VIDEO
Futurama
Season One

Starring: Billy West, Katey Sagal and John DiMaggio
20th Century Fox
£34.99
22093C
Certificate: 12
Available now


Pizza delivery boy Fry is inadvertently frozen in 1999, and reawakened 1000 years later. In this exciting future, Fry has the chance to meet aliens and robots and explore strange worlds as part of his new job - as a delivery boy...

Good news everyone! All 13 episodes of the first season of Futurama are now available in this box set.

While not quite as anarchic as Matt Groening's more famous animated show, The Simpsons, Futurama is still pretty darned funny. Being a sci-fi spoof, this series has a more focused agenda than the present-day exploits of the denizens of Springfield, and its cast of recurring characters is not as broad (at least, not yet), but then The Simpsons has had more than ten years to establish itself.

Having said that, Fry is very much a younger, thinner version of Homer Simpson, possessing the same lazy, couch-potato attitude and basic lack of common sense. Purple-haired one-eyed alien babe Leela finds herself alternately criticising and coming to the rescue of Fry, interacting with him in much the same way that the blue-haired Marge does with her husband Homer. However, there is as yet no romantic relationship between Fry and Leela (well, maybe just a hint of a spark in A Flight to Remember).

Futurama comes into its own with its other major characters: Bender, the hard-drinking, kleptomaniac droid with attitude; Doctor Zoidberg, the crustacean physician with a woeful lack of knowledge about human anatomy; and the elderly Professor Farnsworth. The Professor is, in fact, my favourite character. The decrepit old codger's harmless-looking exterior belies his utter moral bankruptcy. "Why, why," he yells, when his primate protégé Gunther escapes in the episode Mars University, "why didn't I break his legs?"

Many of the better episodes are movie spoofs. A Big Piece of Garbage apes Armageddon; Mars University is a homage to National Lampoon's Animal House; Fry and the Slurm Factory is an exquisite pastiche of Willy Wonka and the Chocolate Factory, featuring a decent impersonation of Gene Wilder; while A Flight to Remember is based upon Titanic.

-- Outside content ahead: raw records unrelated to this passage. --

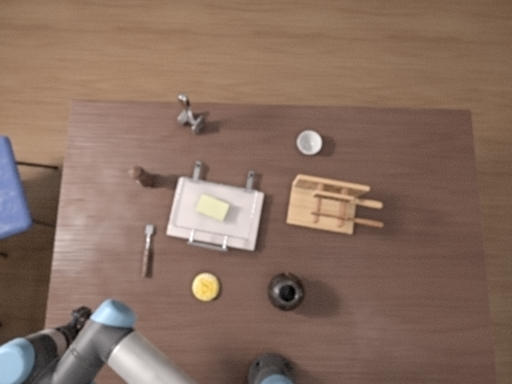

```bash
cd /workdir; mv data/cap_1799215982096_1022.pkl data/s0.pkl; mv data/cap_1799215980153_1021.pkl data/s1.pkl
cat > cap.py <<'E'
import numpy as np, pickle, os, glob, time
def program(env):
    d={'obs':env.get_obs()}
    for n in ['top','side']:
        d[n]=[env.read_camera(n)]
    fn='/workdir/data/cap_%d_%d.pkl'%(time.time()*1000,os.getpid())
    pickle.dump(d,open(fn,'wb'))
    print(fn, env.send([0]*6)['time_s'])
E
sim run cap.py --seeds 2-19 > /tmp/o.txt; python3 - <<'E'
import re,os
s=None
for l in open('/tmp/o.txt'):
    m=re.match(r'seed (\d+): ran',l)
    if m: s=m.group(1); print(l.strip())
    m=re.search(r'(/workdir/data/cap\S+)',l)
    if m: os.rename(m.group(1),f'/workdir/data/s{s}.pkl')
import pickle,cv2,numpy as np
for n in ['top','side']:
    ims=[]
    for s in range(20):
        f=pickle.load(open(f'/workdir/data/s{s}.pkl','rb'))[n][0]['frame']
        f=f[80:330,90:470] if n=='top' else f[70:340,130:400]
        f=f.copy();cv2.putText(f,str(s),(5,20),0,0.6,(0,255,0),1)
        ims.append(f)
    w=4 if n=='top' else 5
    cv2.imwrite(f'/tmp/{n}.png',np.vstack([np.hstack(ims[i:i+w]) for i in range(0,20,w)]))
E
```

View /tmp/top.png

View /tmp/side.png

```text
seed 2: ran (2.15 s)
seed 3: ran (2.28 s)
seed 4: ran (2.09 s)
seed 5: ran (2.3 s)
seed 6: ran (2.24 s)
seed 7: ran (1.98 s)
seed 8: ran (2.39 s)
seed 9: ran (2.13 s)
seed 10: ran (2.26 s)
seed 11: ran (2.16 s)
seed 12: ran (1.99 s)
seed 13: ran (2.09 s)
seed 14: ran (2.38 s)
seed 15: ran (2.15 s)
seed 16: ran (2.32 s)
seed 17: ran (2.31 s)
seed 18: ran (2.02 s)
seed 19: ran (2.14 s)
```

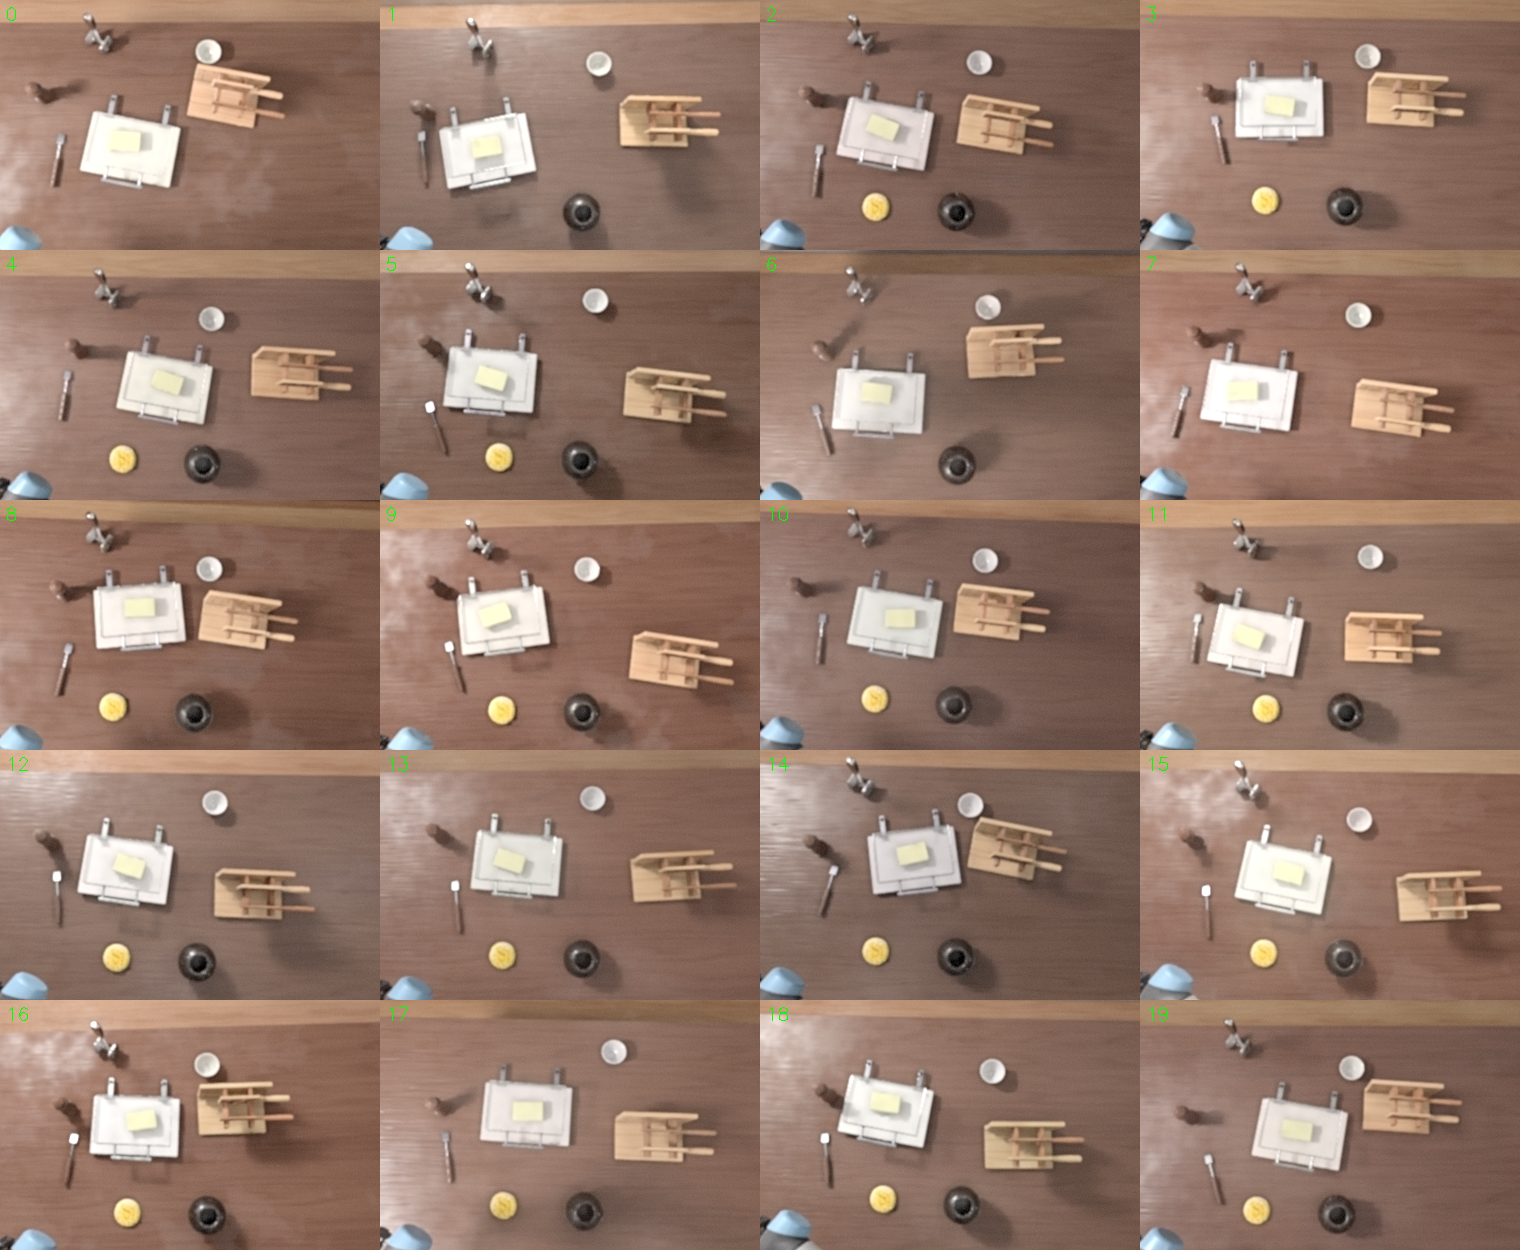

The latter episode is one of three in this season that feature the self-obsessed starship captain Zapp Brannigan: an obvious, though irresistible, lampoon of Captain James T. Kirk. Brannigan could well have become tiresome had it not been for the presence of his long-suffering second in command, Kiff, who is treated more like a manservant by his conceited commander.

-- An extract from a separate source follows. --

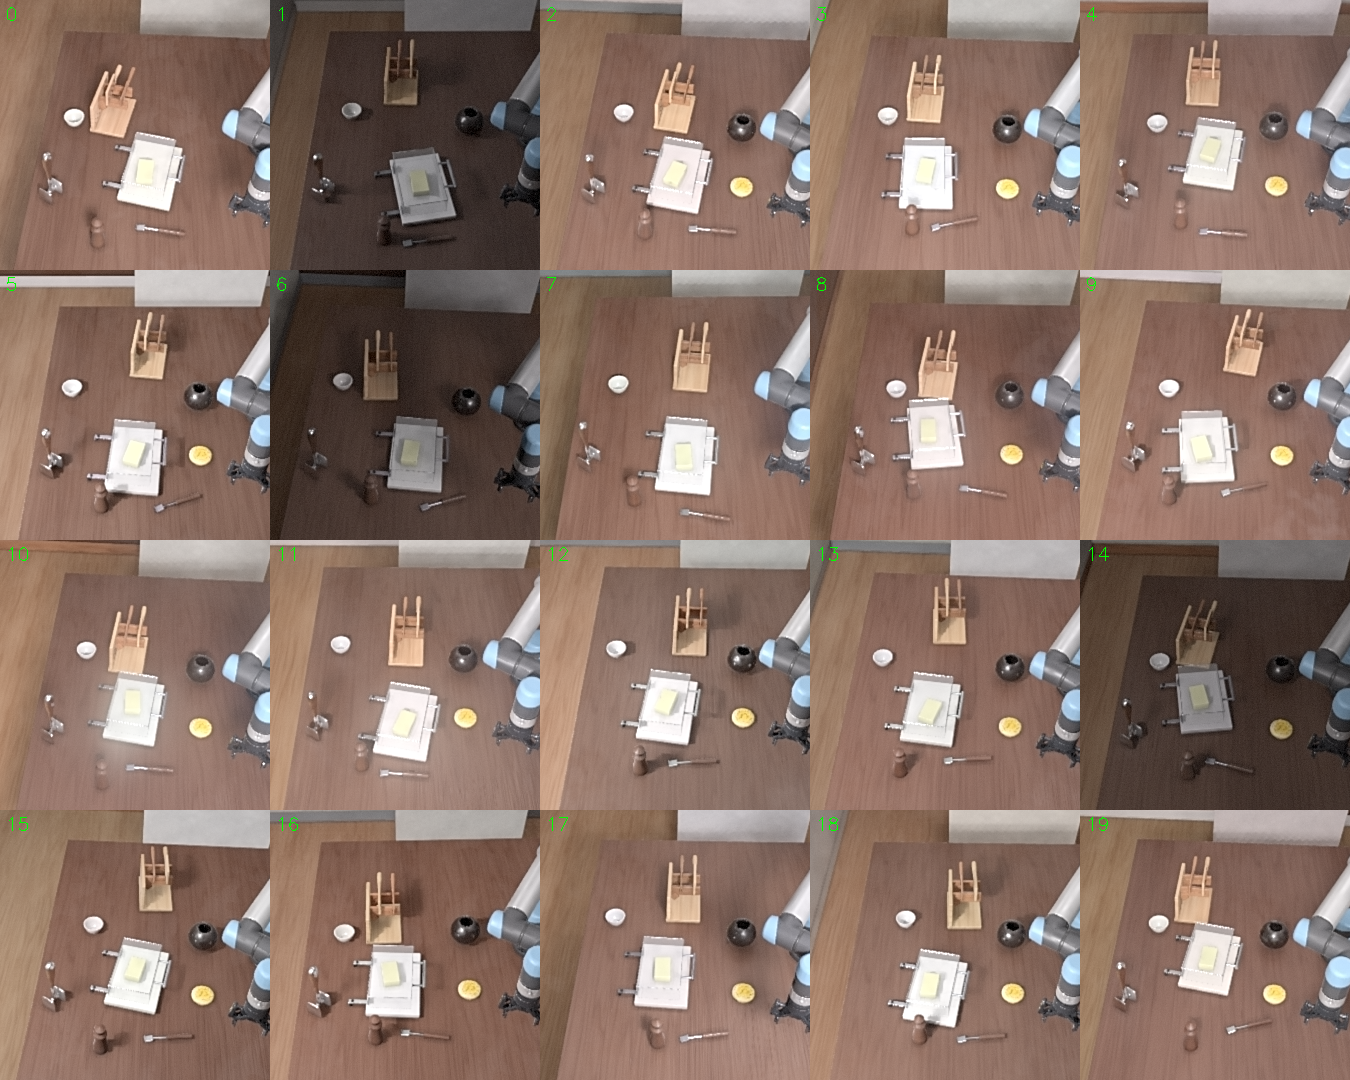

There are also plenty of computer-based jokes, especially in Bender episodes, transposing the familiar features of present-day software into a futuristic setting. For instance, Fear of a Bot Planet shows a robot judge crashing in mid-judgement, while Mars University has the greatest library in the known universe stored on just a couple of CD-ROMs.

One thing that Futurama definitely has over The Simpsons is the quality of its animation. This series uses some impressive perspective effects on its tracking shots of ships and landscapes, affording a suitably slick look to this depiction of the future.

Provided you like sci-fi, or even have only a passing familiarity with the genre, then you will find this series consistently entertaining.